Considerable uncertainties and risks to the new outlook further stem, however, from the evolution of the pandemic and of the associated restrictive measures, largely dependent on the extent and effectiveness of the vaccination process. Major sources of uncertainties and two-way risks also continue to be the fiscal policy stance, in the context of the budget consolidation presumed to be carried out gradually over the medium term, as well as the absorption of European funds, especially those under the Next Generation EU programme, considering inter alia the still ongoing procedures related to the 2021-2024 Convergence Programme and the National Recovery and Resilience Plan.
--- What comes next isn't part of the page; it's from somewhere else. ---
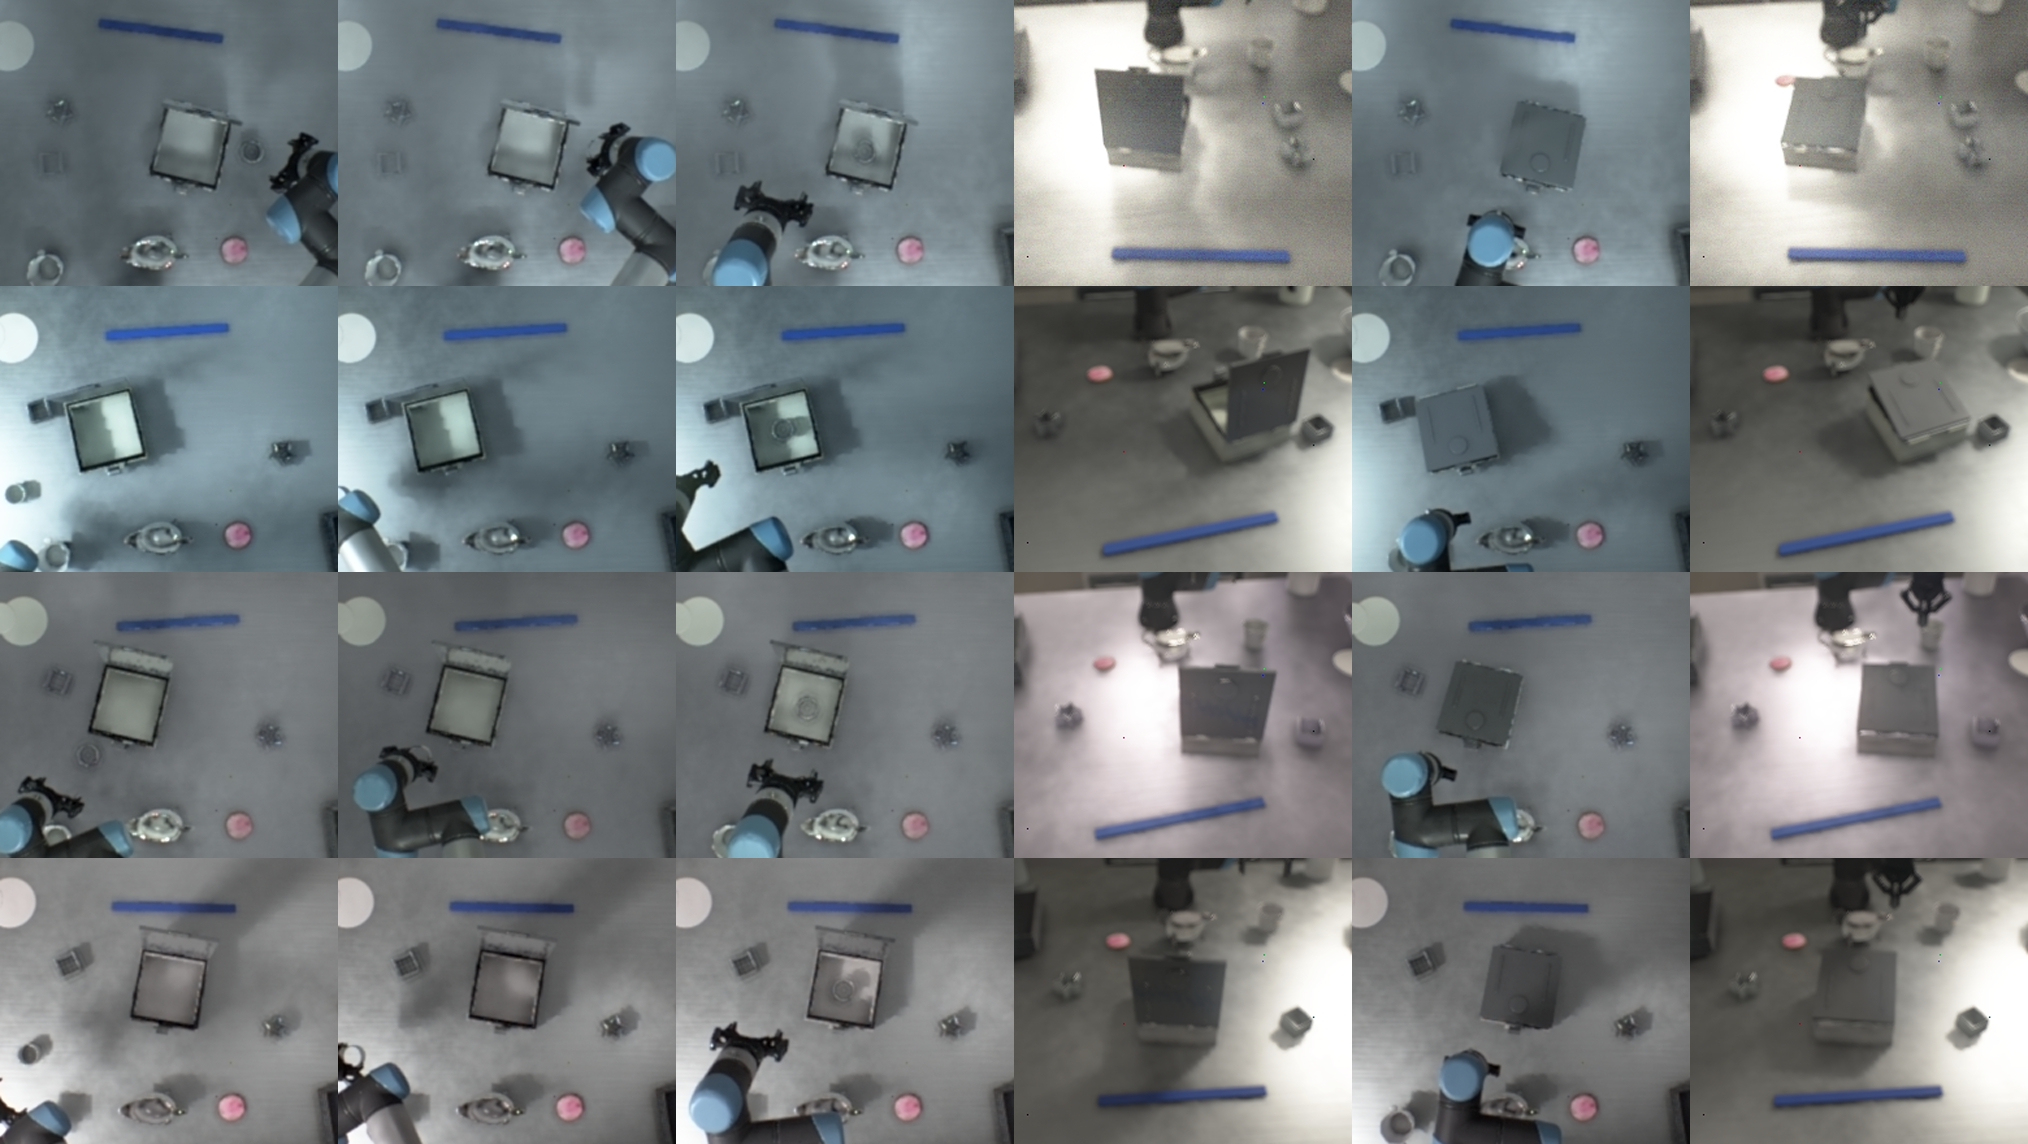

Uncertainties are also associated with labour market conditions, given the recent positive developments in terms of new jobs and hiring intentions, but also the short-term outlook for government support measures. Also relevant continue to be the synchronised uptrends in many commodity prices.

In the meeting held today, 12 May 2021, based on the currently available data and assessments, and in light of the elevated uncertainty, the NBR Board decided to keep the monetary policy rate at 1.25 percent per annum; moreover, it decided to leave unchanged the deposit facility rate at 0.75 percent per annum and the lending (Lombard) facility rate at 1.75 percent per annum. Furthermore, the NBR Board decided to maintain the existing levels of minimum reserve requirement ratios on both leu- and foreign currency-denominated liabilities of credit institutions.

The NBR Board decisions aim to preserve price stability over the medium term in line with the 2.5 percent ±1 percentage point flat inflation target, in a manner supportive of the recovery of economic activity in the context of fiscal consolidation, while safeguarding financial stability.

The NBR is closely monitoring domestic and global developments and stands ready to use its available instruments in order to achieve the overriding objective regarding medium-term price stability.

The new quarterly Inflation Report will be published on 14 May 2021 at 12:00 p.m. The account (minutes) of discussions underlying the adoption of the monetary policy decision during today’s meeting will be posted on the NBR’s website on 24 May 2021, at 3:00 p.m.

In line with the calendar, the next monetary policy meeting of the NBR Board is scheduled for 7 July 2021.